The government might not be doing enough, but at least they are doing something to try and reduce emissions. We should pause to thank Labour for ensuring action. The Climate Change Act 2008, enacted by the Labour Government, was described in a recent LSE report as

“instrumental in advancing climate action over the past decade but reform will be needed if the UK is to meet its international climate obligations”

Anyone interested in preserving human life on this planet can help by concerning themselves with this necessary reform.


We can probably agree with a nod to common sense that targets are more likely to be met when they are legally binding as opposed to voluntary (looking at you, Paris Agreement).

The beauty of the Climate Change Act 2008 is that it commits the UK government by law to reducing greenhouse gas emissions by at least 80% of 1990 levels by 2050.

It achieves this through carbon budgetsThe first five carbon budgets have been put into legislation and run up to 2032. Once a carbon budget has been set, the Climate Change Act places an obligation on the Government to prepare policies to ensure the budget is met.

Not enough

I am proud that Labour takes climate change seriously and committed the UK government to reducing greenhouse gas emissions. However, the recent IPCC report has reiterated the need for reductions to be greater and sooner than was realised when this law was enacted ten years ago.

The current target of reducing greenhouse gas emissions by at least 80% of 1990 levels by 2050 is no longer enough.
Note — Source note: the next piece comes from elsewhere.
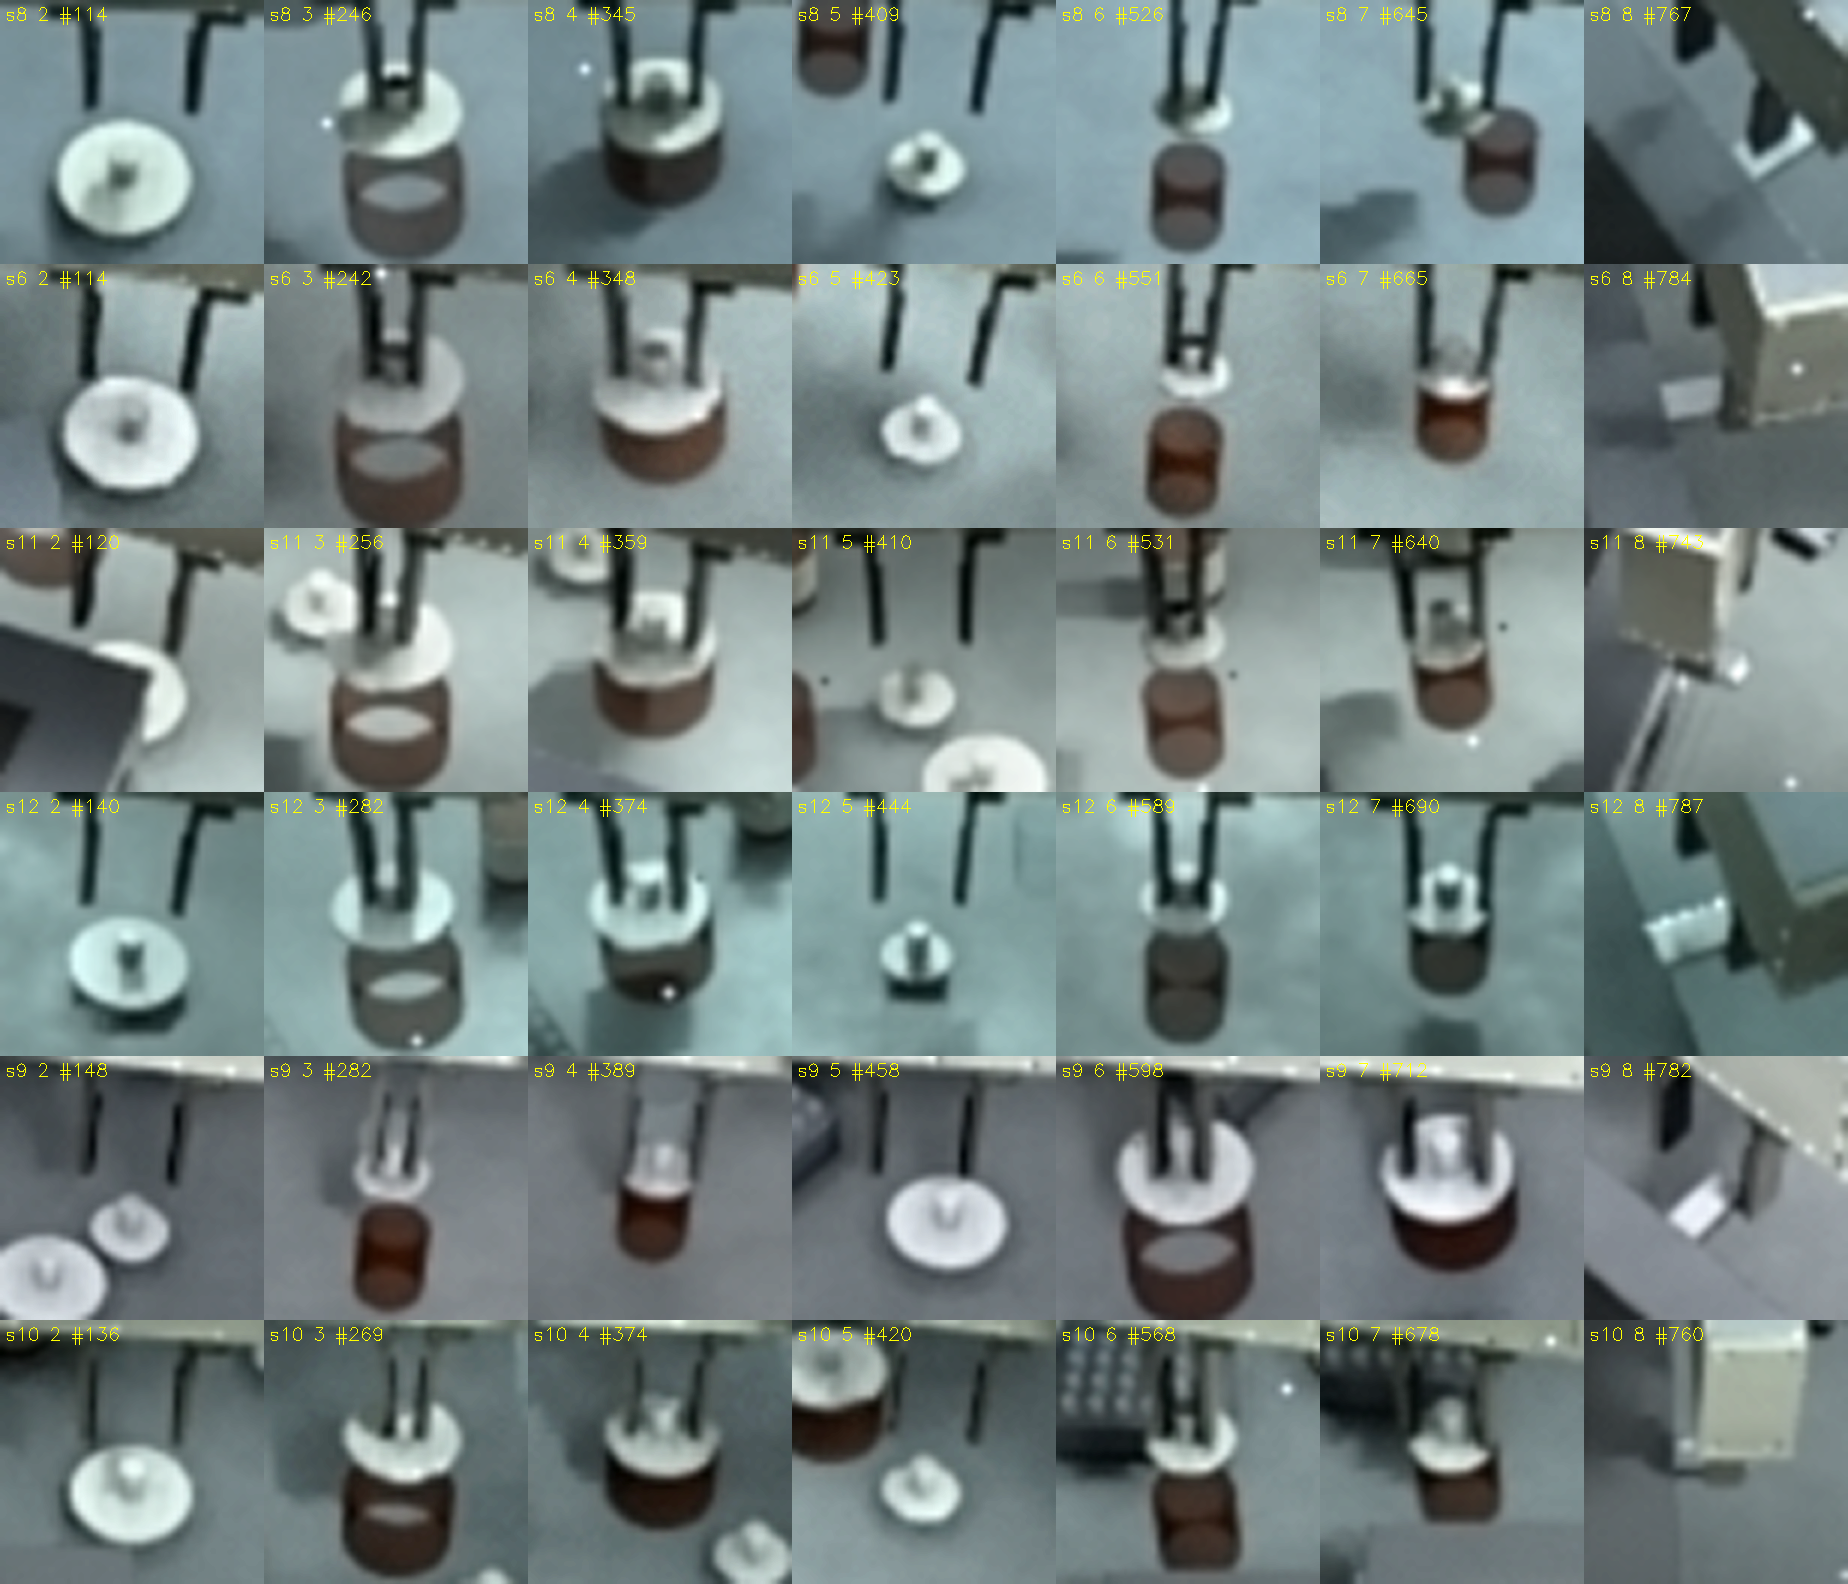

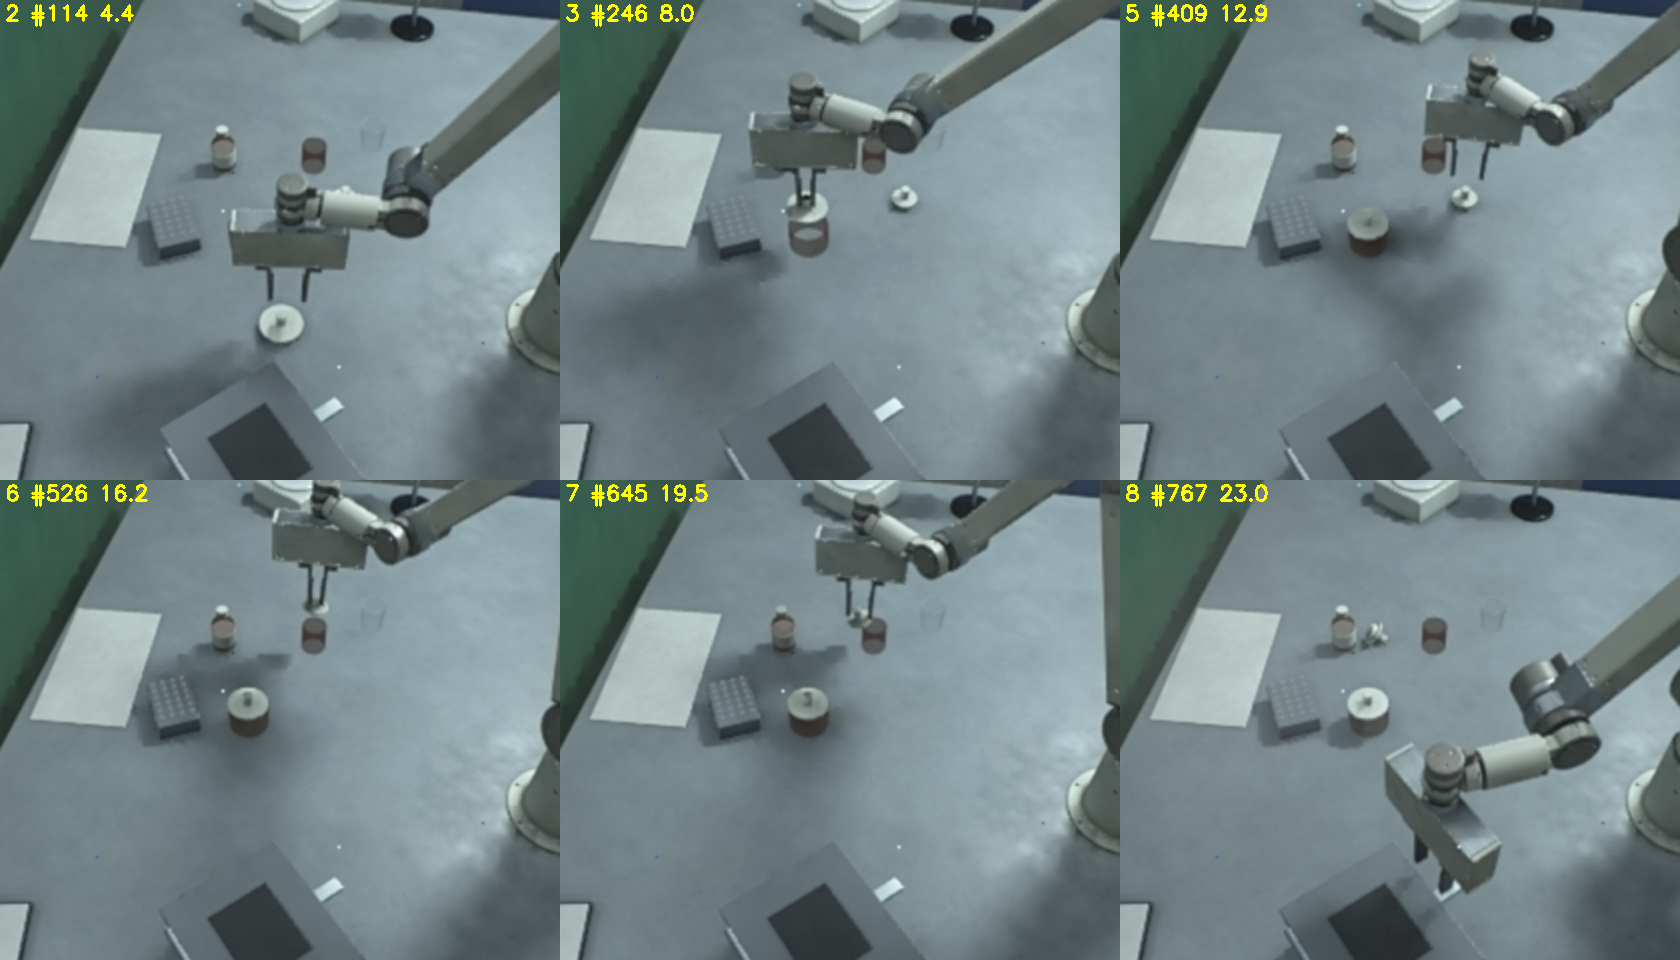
The IPCC report makes clear that if we are to keep global warming at no greater than 1.5 degrees, we must reduce greenhouse gas emissions by 100% by 2030.

Not fit to govern

Of course, you can be almost forgiven for not realising the problem at hand if you took notice of Hammond’s recent Budget. It made no mention of the IPCC calls for governments to take urgent action. As highlighted in a letter signed by environmental groups and several Labour MP’s, the Budget ignored the opportunity to commit to a programme of mass reforestation, carbon capture and investment in sustainable infrastructure, especially transport. Perhaps worse still than failing to invest in solutions, the Budget increased support to fossil fuel industries:

“£28.8 billion for the National Roads Fund for Highways England between 2020 and 2025, an extra £420m on top of the current fund of £300m immediately available to councils to tackle potholes, and fuel duty has been frozen for the ninth consecutive year, despite the fact it was revealed freezing fuel duty costs the Treasury £800m a year”

Do we want our children to be able to live on this planet?

It’s not just the Budget that indicates the inability of the Conservative party to tackle the enormous problem of climate change, as their commitment to fracking makes clear. Why are they unwilling to take the action necessary to protect the planet we share? Do they not want their children to be able to live on this planet? Are they so convinced of their superiority that they do not fear the climate-breakdown-caused devastation already being faced by millions of people, let alone animals and plants? What the hell is wrong with these people?

The Green Transformation

The only thing that keeps me from weeping in despair is being a member of a party that is committed to taking the action required to ensure warming does not exceed 1.5 degrees.

Jeremy Corbyn with campaigners
Jeremy Corbyn with campaigners

Labour’s Environment Policy contains the solutions, based around three priorities:

  1. Preventing dangerous climate change and adapting to existing climate change 
  2. Achieving high air and water quality
  3. Reversing the decline of biodiversity and protecting natural habitats

Let’s read the policy, discuss the problems and solutions and talk to everyone we know about the difference a Labour government will make for the many, not the few.